BOLTON has failed in its bid to become a city.

Chelmsford in Essex, Perth in Scotland, and St Asaph in Wales, have all been given city status to mark the Queen’s Diamond Jubilee.

Bolton had faced competition from Stockport, Reading, St Austell in Cornwall and Medway in Kent, among others.

The council’s official city bid document was sent to Deputy Prime Minister Nick Clegg last May.

Bolton Council leader Cllr Cliff Morris said: “We put in a bid for the official recognition, which we believe Bolton rightly deserved, so we are naturally disappointed not to have been selected.

“However, the process has given us the opportunity to promote all that is good about Bolton.

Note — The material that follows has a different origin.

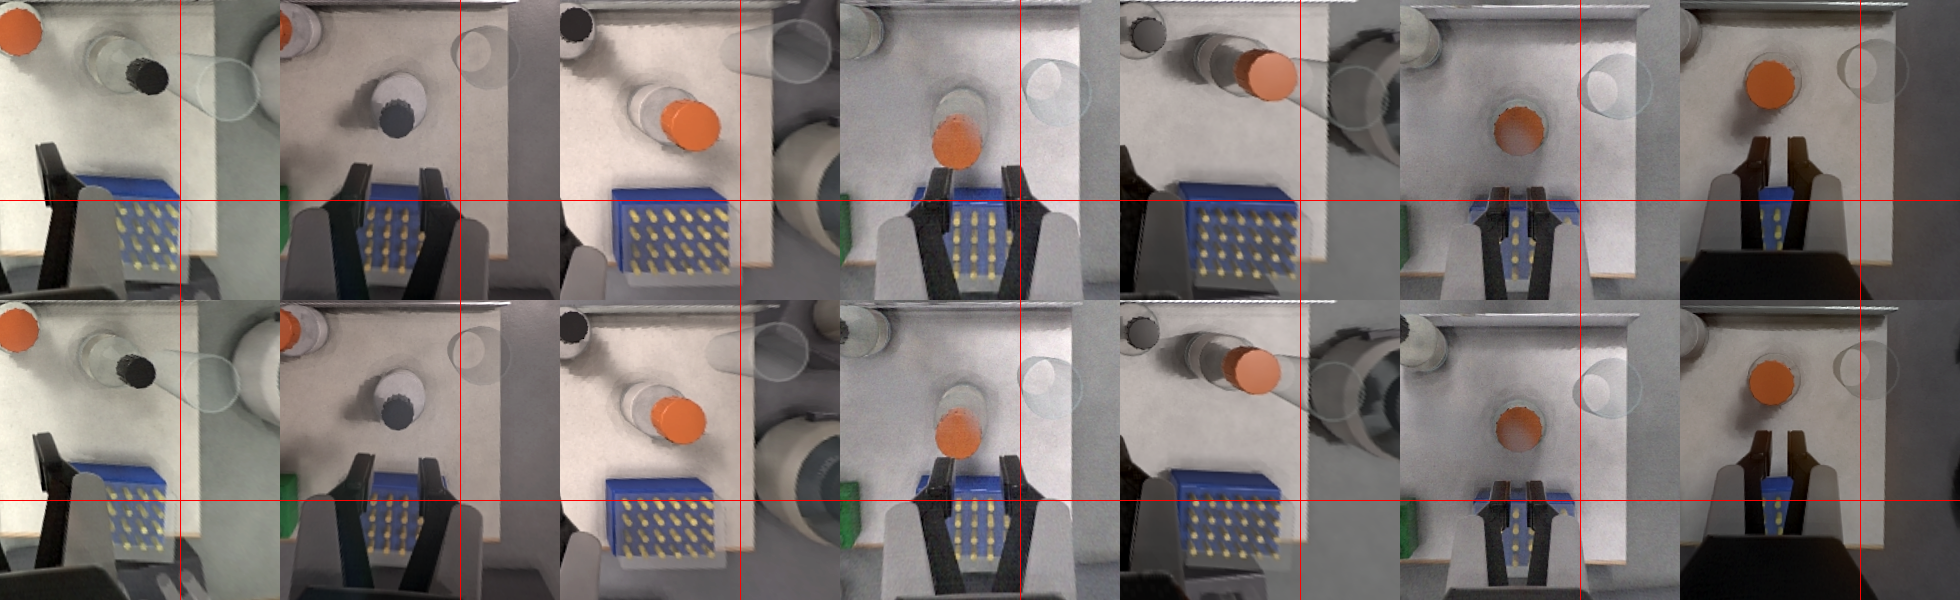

“We would like to thank everyone for their support and belief in Bolton.”

The council’s director of development and regeneration Keith Davies said the council’s bid document has been used to bring investment to Bolton.

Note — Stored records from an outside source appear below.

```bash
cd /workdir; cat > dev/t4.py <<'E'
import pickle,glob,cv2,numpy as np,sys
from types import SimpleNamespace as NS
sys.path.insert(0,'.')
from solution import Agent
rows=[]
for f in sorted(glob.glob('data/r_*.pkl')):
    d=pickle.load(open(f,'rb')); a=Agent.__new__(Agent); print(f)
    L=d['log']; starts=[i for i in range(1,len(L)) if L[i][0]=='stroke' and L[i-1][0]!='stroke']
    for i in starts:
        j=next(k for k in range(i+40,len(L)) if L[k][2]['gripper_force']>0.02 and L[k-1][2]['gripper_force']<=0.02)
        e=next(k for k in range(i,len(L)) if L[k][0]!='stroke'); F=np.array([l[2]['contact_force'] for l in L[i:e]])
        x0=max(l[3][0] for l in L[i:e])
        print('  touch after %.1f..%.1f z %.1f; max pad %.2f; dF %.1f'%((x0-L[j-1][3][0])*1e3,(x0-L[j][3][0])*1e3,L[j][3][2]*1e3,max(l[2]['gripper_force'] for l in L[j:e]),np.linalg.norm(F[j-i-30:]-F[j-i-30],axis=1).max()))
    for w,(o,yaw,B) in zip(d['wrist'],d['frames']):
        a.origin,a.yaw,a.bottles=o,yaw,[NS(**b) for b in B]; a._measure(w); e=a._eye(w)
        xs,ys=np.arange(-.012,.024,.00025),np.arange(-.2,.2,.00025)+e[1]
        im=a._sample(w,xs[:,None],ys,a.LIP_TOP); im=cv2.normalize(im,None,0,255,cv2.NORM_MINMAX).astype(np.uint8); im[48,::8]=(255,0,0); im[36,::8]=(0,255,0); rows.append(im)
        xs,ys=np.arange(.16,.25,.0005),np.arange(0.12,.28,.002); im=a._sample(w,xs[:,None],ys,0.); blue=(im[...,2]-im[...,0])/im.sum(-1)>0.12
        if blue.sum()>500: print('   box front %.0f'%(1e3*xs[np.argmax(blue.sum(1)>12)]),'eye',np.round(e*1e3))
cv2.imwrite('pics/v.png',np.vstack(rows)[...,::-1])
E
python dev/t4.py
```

Just one award had been expected, but the Queen honour ed towns in England, Scotland, Wales and Northern Ireland in her Diamond Jubilee year.

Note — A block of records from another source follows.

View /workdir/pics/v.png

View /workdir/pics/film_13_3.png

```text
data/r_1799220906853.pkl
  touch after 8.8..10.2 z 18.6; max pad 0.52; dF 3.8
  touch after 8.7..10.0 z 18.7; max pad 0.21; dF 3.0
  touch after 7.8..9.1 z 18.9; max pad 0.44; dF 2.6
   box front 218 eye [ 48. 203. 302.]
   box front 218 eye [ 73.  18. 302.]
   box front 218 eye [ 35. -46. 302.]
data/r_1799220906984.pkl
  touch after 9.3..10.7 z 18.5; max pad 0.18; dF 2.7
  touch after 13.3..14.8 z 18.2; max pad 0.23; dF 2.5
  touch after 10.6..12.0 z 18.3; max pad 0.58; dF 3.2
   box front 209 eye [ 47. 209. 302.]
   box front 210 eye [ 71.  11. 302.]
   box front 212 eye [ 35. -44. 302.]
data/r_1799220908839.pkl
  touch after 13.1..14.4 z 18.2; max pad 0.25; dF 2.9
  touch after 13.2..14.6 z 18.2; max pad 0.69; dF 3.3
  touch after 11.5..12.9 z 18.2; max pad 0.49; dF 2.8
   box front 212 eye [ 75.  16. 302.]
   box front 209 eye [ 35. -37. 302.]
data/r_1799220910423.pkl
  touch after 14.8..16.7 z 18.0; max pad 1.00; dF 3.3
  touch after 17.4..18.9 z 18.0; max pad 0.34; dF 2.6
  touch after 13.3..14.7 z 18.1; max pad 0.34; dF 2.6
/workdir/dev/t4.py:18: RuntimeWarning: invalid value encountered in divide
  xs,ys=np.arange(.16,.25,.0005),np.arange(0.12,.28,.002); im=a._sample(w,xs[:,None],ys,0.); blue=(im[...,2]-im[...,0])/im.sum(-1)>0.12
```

The awards were made on the advice of Deputy Prime Minister Nick Clegg, following a competition launched in December 2010. Bolton DJ Mark Radcliffe said: “I don’t personally care whether Bolton is a city. Clearly the great cities of the UK are wonderful places, but there are also some really grim locations that have had city status bestowed upon them. Bolton is, in many ways, the classic northern town and should remain rightly proud of that.”

Mark Head, a partner with Bradshaw, Gass and Hope architects, engineers and surveyors in Silverwell Street, said: “We have some wonderful heritage and infrastructure already.

Let’s make it a place to be proud of again.”

Mark Worsley, a partner with CLB Coopers accountants in Chorley New Road, said: “I was disappointed to hear Bolton has not achieved city status.

The town has a multicultural population of over 250,000 with top level sporting venues and a fantastic university.

John Blackmore, executive director of the Octagon Theatre, said: “I am greatly disappointed that Bolton has missed out. In my 12 years I have seen Bolton burgeoning into an important regional city with first class amenities, a flourishing university and in the Octagon Theatre a major cultural centre with a national recognition.”

In a letter from the Cabinet Office, officials praised the bid, adding that they were particularly impressed by the fact Bolton was a “welcoming, family place”

with a “clear strategy for development”.